The lateral trochlear ridge of the femur is one of the most common sites for osteochondrosis. This condition is usually seen in young horses (6 months to 3 years old) but is occasionally identified in older horses. There is marked distension of the femoropatellar stifle joint capsule and slight to moderate lameness characterized by a stiff limb flight, lowered arc of flight of the foot with or without an intermittent roe-drag. Lameness may be aggravated by flexion of the limb. The condition may affect one or both limbs. Young horses with both stifles affected may become slightly roach-backed and have difficulties in getting up after laying down. Diagnosis is confirmed by radiographic examination. Without treatment lameness usually persists. Provided that the lesions are not too severe, surgery is generally successful.
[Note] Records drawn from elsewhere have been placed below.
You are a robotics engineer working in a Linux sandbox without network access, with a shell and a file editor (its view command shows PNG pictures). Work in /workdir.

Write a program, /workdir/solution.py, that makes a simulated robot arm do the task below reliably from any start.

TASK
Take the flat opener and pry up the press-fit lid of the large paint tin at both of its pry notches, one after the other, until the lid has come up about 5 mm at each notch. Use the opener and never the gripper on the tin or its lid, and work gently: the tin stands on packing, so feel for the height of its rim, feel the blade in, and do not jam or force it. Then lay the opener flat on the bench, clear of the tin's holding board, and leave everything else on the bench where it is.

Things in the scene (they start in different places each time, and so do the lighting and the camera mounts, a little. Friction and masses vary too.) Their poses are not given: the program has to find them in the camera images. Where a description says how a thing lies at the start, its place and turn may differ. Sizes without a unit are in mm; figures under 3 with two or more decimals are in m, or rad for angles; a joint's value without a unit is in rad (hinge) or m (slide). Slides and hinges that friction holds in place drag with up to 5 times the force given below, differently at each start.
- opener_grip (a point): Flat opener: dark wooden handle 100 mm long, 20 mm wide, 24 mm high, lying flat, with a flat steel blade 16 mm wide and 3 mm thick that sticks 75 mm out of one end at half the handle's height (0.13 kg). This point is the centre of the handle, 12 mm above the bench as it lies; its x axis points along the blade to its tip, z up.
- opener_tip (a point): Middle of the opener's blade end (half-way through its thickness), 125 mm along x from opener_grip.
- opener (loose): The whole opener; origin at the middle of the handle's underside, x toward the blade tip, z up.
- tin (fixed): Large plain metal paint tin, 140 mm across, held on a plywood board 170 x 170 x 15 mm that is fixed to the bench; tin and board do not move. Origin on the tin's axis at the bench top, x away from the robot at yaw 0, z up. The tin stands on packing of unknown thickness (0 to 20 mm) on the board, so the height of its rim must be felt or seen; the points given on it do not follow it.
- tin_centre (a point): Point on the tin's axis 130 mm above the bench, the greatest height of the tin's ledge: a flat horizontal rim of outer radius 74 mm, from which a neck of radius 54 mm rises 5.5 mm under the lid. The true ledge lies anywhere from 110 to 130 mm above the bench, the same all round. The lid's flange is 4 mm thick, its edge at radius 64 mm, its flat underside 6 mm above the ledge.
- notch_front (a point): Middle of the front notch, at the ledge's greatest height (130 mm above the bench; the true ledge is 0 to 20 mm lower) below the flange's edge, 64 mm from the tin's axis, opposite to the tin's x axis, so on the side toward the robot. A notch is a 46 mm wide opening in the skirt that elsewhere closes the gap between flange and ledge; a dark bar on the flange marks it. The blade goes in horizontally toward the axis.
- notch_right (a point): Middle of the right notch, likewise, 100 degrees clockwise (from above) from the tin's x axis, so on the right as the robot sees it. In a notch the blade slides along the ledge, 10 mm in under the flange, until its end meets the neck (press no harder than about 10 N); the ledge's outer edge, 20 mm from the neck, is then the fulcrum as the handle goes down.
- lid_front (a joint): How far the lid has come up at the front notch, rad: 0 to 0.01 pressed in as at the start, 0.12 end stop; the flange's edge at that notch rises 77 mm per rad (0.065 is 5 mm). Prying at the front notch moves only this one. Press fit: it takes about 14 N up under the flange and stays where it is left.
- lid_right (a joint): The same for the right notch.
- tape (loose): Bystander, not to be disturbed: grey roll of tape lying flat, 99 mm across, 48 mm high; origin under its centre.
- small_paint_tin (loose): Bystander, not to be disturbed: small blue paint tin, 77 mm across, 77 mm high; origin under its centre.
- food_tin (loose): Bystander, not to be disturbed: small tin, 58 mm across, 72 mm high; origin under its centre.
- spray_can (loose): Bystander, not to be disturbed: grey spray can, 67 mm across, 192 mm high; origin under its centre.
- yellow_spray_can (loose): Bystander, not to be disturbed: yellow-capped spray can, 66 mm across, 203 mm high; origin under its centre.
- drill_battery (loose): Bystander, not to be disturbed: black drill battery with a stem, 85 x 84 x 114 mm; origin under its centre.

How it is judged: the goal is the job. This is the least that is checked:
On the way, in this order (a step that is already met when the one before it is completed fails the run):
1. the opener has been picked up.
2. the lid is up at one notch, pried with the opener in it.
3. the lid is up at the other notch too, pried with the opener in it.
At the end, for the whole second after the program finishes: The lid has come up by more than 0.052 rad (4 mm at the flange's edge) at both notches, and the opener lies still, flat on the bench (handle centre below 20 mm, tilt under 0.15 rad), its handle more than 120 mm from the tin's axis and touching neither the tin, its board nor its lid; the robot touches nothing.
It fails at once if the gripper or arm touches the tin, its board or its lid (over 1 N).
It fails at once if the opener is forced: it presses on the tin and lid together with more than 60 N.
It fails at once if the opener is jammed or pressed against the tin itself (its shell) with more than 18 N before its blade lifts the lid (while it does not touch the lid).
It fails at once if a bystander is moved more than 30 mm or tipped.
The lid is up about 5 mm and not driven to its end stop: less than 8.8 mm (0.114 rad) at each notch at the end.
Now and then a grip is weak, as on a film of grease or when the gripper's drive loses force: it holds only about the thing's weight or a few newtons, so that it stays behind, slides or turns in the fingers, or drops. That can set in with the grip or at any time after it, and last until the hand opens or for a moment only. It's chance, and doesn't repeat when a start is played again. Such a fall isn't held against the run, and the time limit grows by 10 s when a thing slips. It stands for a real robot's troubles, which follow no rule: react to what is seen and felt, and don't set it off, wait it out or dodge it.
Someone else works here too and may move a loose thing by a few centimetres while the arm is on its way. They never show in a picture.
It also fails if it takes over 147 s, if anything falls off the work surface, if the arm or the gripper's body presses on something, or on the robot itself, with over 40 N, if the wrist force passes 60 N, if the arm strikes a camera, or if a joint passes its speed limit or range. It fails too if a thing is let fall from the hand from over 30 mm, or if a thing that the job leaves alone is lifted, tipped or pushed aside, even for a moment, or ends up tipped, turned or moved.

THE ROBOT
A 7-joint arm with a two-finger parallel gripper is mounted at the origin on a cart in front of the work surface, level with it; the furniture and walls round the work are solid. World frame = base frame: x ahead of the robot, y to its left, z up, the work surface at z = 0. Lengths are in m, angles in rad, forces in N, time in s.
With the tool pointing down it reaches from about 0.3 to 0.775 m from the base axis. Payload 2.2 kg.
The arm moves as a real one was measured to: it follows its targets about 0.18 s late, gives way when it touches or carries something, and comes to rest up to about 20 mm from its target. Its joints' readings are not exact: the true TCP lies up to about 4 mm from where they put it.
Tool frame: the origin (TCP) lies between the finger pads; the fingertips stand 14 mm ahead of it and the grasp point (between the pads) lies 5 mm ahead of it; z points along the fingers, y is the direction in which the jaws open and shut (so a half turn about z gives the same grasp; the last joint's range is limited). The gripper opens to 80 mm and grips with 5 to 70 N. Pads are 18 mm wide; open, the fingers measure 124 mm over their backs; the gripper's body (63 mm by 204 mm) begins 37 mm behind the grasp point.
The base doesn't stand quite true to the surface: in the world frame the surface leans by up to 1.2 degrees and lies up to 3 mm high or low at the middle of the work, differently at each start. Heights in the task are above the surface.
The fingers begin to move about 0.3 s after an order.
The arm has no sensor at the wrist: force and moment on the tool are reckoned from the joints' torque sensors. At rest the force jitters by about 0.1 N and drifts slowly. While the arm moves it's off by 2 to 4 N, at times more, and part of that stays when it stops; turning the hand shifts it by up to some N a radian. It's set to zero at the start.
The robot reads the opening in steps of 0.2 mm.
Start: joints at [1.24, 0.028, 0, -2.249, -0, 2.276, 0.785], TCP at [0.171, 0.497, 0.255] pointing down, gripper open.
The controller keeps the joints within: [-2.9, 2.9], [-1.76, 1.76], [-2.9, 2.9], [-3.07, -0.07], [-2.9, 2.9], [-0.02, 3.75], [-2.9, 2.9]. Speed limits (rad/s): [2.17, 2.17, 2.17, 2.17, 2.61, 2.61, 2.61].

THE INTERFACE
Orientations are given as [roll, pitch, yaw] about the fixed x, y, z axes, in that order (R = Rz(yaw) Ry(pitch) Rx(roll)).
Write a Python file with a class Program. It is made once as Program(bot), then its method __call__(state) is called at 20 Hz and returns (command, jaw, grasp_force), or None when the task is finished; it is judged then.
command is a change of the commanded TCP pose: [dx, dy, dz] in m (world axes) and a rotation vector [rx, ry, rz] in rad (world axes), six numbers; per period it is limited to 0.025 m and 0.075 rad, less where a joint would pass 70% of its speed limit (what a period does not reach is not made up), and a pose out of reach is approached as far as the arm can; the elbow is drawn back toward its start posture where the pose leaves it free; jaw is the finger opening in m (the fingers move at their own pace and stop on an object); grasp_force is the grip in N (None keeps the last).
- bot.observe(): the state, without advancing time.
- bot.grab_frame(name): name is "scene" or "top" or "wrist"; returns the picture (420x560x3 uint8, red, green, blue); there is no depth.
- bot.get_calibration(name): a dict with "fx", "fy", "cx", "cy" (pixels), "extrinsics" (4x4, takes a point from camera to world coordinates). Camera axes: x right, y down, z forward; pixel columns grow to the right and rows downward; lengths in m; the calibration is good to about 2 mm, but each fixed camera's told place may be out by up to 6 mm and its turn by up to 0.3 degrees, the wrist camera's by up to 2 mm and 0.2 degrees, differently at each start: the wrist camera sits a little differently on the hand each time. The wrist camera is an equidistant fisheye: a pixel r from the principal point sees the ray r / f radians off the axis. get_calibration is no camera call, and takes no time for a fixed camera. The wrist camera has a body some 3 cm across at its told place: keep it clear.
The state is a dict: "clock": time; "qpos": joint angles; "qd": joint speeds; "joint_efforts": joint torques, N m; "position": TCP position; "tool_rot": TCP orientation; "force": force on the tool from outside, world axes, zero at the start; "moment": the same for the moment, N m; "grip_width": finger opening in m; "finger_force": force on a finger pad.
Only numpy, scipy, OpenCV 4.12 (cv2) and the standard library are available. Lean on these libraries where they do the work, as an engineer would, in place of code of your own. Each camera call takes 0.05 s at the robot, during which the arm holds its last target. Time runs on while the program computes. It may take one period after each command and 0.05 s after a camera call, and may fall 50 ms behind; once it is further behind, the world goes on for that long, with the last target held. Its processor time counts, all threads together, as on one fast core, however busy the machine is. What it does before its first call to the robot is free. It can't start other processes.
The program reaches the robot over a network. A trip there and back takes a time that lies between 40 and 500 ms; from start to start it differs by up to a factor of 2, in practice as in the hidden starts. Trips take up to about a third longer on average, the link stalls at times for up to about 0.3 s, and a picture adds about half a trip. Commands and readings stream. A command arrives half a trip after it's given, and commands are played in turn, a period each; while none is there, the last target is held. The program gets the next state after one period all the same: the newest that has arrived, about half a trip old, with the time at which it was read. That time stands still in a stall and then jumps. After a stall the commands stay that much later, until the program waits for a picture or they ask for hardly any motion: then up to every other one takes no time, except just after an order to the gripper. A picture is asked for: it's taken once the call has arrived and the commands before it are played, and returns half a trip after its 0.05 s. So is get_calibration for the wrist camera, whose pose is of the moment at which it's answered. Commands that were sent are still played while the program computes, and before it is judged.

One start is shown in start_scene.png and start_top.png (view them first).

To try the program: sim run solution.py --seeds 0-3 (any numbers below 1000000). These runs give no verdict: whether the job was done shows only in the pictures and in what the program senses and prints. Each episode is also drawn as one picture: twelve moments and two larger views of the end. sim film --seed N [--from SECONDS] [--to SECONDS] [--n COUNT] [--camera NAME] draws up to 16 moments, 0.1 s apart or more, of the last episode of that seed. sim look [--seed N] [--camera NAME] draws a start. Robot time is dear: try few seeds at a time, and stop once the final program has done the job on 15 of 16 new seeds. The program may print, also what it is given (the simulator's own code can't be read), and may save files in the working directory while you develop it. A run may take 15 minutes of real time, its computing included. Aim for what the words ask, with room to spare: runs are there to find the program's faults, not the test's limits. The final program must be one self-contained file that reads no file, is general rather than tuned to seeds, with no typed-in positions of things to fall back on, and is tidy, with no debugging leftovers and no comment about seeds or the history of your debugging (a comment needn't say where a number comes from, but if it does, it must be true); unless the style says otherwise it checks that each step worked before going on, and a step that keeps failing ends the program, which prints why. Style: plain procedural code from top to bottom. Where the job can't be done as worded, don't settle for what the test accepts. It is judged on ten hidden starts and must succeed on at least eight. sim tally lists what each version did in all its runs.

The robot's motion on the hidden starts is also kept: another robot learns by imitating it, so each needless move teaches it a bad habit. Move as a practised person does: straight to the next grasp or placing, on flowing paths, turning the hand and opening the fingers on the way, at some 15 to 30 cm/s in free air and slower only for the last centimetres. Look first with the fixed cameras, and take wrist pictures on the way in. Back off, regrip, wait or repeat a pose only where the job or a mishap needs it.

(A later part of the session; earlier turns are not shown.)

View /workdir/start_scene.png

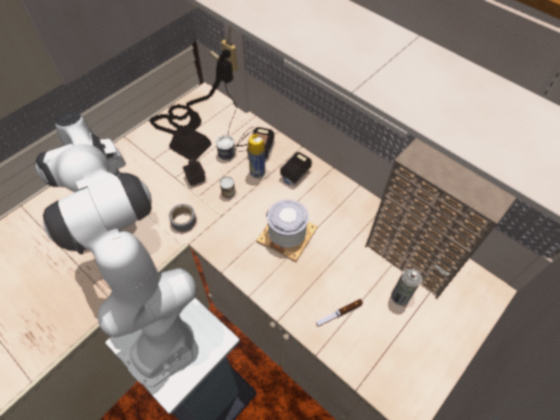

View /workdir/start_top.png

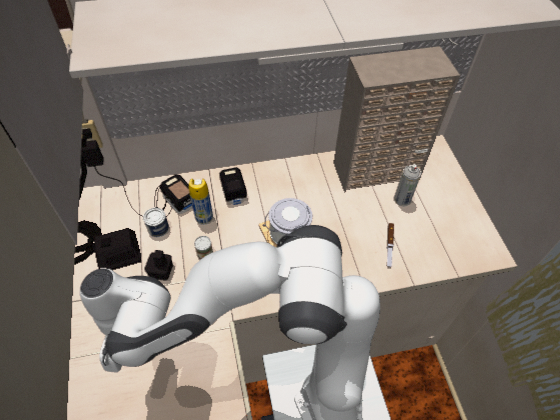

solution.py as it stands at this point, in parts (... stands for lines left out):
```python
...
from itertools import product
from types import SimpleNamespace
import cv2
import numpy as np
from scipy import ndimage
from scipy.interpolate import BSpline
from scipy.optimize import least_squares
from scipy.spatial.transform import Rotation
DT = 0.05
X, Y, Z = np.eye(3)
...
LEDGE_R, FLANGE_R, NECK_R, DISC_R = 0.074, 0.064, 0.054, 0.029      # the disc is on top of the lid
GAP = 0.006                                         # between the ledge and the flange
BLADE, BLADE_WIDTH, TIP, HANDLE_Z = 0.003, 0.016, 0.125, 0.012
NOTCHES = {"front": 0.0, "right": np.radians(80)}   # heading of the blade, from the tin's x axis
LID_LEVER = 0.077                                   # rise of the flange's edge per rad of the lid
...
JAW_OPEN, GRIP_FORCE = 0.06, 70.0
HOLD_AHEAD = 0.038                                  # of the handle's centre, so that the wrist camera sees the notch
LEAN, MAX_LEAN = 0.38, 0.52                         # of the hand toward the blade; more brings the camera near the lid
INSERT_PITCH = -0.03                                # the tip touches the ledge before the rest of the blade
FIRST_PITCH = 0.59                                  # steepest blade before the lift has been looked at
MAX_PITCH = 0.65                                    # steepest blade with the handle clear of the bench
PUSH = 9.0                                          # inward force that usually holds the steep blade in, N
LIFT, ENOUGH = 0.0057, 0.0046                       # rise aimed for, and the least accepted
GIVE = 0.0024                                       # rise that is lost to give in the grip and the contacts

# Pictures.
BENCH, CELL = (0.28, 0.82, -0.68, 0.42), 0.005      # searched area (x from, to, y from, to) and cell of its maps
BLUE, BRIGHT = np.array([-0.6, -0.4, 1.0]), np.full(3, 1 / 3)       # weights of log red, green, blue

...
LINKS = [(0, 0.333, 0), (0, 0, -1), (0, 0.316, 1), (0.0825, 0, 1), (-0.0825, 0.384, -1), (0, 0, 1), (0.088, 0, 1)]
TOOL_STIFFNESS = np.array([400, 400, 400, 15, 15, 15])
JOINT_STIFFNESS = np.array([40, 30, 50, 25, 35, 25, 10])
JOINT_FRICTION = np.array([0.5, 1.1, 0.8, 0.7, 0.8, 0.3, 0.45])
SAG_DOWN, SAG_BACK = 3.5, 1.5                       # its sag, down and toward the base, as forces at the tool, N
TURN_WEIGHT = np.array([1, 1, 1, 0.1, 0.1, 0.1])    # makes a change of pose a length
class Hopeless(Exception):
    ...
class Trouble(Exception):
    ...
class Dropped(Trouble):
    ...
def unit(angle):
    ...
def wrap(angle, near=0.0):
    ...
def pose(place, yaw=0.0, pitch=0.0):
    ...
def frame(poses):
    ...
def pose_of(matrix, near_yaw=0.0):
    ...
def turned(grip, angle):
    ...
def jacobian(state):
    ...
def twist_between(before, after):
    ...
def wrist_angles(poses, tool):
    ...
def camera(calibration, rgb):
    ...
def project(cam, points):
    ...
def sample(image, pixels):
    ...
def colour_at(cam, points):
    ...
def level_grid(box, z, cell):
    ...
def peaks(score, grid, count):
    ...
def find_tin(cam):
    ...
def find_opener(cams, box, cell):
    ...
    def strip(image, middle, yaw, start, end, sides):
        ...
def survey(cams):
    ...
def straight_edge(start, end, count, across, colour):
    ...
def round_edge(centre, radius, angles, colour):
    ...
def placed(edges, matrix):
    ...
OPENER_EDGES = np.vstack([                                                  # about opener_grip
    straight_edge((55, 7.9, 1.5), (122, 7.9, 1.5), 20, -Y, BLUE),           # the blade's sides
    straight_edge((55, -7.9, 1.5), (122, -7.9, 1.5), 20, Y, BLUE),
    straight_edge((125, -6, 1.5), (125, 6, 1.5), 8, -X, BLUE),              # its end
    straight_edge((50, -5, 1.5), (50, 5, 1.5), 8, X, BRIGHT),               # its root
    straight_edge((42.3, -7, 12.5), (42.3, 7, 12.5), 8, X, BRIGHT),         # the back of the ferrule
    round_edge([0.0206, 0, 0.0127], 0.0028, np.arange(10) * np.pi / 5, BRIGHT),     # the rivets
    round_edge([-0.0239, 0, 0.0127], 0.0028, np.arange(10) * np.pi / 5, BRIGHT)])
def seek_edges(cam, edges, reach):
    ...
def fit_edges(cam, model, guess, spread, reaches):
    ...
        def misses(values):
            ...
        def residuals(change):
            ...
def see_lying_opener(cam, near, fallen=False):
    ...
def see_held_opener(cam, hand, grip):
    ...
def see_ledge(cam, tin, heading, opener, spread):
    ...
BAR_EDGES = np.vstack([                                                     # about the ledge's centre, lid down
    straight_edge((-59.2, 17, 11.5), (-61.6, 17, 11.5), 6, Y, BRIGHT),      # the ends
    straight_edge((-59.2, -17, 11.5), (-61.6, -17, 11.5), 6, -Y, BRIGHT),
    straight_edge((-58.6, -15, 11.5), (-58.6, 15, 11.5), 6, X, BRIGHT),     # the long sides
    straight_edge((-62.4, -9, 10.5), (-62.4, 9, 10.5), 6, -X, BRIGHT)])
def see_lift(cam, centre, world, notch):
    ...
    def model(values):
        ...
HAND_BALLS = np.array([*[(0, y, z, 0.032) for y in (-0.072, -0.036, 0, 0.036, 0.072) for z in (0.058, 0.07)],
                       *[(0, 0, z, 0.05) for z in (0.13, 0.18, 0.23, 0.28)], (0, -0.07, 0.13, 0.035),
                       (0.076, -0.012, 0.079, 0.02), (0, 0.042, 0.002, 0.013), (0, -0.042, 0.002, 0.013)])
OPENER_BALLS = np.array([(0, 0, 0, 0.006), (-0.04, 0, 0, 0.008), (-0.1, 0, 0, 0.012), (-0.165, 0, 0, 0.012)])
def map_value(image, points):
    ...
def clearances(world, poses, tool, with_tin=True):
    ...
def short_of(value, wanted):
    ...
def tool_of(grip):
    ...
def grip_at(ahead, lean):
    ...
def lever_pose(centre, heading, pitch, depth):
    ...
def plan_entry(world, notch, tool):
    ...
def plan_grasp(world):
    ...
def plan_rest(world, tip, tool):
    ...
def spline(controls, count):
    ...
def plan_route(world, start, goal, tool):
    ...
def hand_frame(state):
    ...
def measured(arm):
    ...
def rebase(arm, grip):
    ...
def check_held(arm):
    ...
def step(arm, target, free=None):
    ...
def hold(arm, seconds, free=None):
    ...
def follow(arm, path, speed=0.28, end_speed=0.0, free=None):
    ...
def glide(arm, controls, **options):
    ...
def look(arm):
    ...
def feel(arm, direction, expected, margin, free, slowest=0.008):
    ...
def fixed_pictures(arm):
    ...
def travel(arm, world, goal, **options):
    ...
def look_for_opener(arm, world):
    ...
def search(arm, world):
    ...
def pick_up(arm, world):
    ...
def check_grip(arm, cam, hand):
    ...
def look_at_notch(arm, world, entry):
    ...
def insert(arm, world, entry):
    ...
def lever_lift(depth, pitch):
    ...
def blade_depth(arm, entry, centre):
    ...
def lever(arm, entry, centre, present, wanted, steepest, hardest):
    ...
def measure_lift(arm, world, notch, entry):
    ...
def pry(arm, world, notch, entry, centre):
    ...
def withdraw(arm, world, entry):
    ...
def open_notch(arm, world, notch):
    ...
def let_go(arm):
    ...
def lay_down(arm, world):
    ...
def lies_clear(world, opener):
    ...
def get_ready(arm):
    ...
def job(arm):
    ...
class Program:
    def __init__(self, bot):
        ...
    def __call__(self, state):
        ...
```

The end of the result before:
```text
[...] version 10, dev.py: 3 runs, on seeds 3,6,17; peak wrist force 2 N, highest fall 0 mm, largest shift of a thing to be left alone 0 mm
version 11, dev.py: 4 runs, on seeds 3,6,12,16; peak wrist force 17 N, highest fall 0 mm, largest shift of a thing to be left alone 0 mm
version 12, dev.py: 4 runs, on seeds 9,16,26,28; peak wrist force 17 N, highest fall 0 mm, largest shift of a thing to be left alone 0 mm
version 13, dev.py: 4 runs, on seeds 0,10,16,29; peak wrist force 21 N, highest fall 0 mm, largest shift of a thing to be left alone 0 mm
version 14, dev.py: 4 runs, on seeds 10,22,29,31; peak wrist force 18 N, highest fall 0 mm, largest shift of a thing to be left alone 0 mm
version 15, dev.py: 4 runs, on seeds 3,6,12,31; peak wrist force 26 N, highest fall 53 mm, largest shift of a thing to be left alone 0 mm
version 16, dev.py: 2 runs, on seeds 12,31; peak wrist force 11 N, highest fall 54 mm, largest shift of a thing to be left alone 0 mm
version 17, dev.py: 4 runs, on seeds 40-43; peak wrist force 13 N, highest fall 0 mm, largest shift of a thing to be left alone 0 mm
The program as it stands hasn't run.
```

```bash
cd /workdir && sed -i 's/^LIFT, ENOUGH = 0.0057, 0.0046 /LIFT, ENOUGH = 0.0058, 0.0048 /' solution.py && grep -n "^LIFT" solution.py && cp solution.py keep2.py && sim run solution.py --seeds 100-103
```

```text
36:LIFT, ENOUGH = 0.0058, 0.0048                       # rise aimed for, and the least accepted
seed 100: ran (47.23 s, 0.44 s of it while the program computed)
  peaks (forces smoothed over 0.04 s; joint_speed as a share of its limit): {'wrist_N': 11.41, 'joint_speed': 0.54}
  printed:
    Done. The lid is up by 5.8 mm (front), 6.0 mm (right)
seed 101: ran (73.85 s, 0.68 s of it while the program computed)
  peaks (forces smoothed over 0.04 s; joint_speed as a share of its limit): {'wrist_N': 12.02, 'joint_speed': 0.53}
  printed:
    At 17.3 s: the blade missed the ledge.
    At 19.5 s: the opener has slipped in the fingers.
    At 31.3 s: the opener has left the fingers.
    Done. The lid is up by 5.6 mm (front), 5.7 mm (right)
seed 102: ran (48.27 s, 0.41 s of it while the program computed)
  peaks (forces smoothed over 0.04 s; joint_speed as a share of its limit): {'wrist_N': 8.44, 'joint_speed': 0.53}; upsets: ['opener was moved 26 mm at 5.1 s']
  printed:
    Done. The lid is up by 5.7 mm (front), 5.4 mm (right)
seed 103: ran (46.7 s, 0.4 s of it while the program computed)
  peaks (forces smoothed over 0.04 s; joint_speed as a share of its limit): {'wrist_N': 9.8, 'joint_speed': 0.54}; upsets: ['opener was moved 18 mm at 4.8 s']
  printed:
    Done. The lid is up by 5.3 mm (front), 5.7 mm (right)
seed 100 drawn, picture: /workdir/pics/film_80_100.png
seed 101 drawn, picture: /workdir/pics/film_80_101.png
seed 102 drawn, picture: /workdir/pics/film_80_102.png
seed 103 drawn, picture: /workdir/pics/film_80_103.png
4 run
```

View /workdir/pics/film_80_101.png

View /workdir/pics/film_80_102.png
The stifle joint is a common location for subchondral bone cysts, which almost always occur at the point of maximum weight bearing in the lower end of the inside of the femur, the medial femoral condyle. They occur most often in young horses when first starting serious work, but are also found in older horses. The horse shows a sudden onset of a variable degree of lameness. The lameness may be extremely subtle or very severe. The horse usually improves with box rest but the lameness recurs when work is resumed. There is only slight distension of the stifle capsule, if any. Prolonged rest (6 to 9 months) results in soundness in approximately 60% of horses. In horses which fail to respond to rest surgery can be performed with a fair prognosis. Evidence of partial subchondral bone cyst filling and cartilage repair has been reported in many cases along with increased comfort and accelerated return to performance after using Vet-Stem Cell™Therapy.
There is a sudden onset of lameness associated with some swelling of the stifle joint capsule. Diagnosis is based on the clinical signs. Rest usually resolves the lameness. The duration of rest depends on the severity of the initial injury. If lameness persists, the stifle should be radiographed.
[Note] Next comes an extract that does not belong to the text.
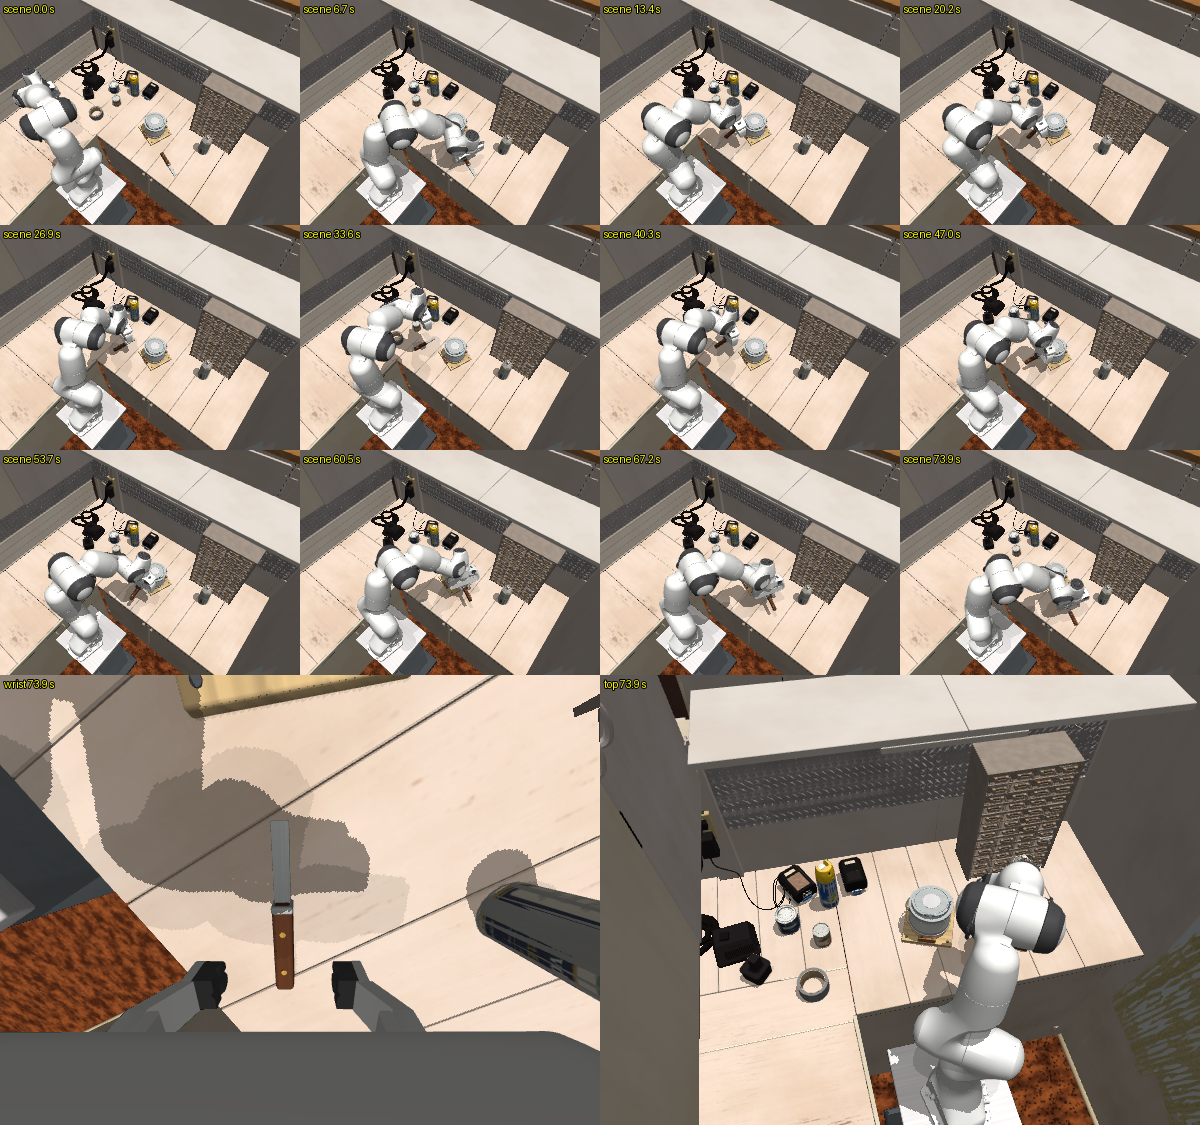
Bruising of the stifle region is a common injury either as a result of a kick or hitting a fixed fence when jumping. The latter is a common injury of event horses. There is a variable degree of swelling and lameness.
Anti-inflammatory analgesic drugs are extremely helpful in reducing swelling and removing pain. Plenty of slow exercise prevents the horse from becoming excessively stiff, so if it can be turned out in a small paddock or walked in hand regularly, this is helpful. Provided that there is no underlying bony damage the prognosis is good. If the horse does not improve rapidly the stifle should be examined radiographically. A fracture of the patella or other bony damage might otherwise be missed.